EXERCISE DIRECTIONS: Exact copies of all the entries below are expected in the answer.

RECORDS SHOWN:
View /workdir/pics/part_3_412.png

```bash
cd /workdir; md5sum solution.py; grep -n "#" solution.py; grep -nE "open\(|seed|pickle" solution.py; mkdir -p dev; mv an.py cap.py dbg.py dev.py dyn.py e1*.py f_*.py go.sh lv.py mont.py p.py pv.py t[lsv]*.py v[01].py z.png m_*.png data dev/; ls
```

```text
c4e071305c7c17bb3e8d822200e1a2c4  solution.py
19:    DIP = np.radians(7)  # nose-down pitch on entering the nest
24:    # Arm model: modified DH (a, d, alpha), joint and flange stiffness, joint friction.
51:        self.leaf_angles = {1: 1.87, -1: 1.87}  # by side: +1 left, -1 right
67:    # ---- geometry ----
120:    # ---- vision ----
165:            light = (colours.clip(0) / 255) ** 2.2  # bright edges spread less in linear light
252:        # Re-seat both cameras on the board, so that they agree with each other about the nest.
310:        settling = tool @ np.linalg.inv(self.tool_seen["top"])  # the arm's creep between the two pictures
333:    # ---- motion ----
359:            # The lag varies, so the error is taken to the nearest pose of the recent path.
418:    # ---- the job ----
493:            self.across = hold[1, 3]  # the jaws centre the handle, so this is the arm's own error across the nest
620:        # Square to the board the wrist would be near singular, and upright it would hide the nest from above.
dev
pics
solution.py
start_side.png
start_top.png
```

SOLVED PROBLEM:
View /workdir/pics/part_3_412.png

```bash
cd /workdir; md5sum solution.py; grep -n "#" solution.py; grep -nE "open\(|seed|pickle" solution.py; mkdir -p dev; mv an.py cap.py dbg.py dev.py dyn.py e1*.py f_*.py go.sh lv.py mont.py p.py pv.py t[lsv]*.py v[01].py z.png m_*.png data dev/; ls
```

```text
c4e071305c7c17bb3e8d822200e1a2c4  solution.py
19:    DIP = np.radians(7)  # nose-down pitch on entering the nest
24:    # Arm model: modified DH (a, d, alpha), joint and flange stiffness, joint friction.
51:        self.leaf_angles = {1: 1.87, -1: 1.87}  # by side: +1 left, -1 right
67:    # ---- geometry ----
120:    # ---- vision ----
165:            light = (colours.clip(0) / 255) ** 2.2  # bright edges spread less in linear light
252:        # Re-seat both cameras on the board, so that they agree with each other about the nest.
310:        settling = tool @ np.linalg.inv(self.tool_seen["top"])  # the arm's creep between the two pictures
333:    # ---- motion ----
359:            # The lag varies, so the error is taken to the nearest pose of the recent path.
418:    # ---- the job ----
493:            self.across = hold[1, 3]  # the jaws centre the handle, so this is the arm's own error across the nest
620:        # Square to the board the wrist would be near singular, and upright it would hide the nest from above.
dev
pics
solution.py
start_side.png
start_top.png
```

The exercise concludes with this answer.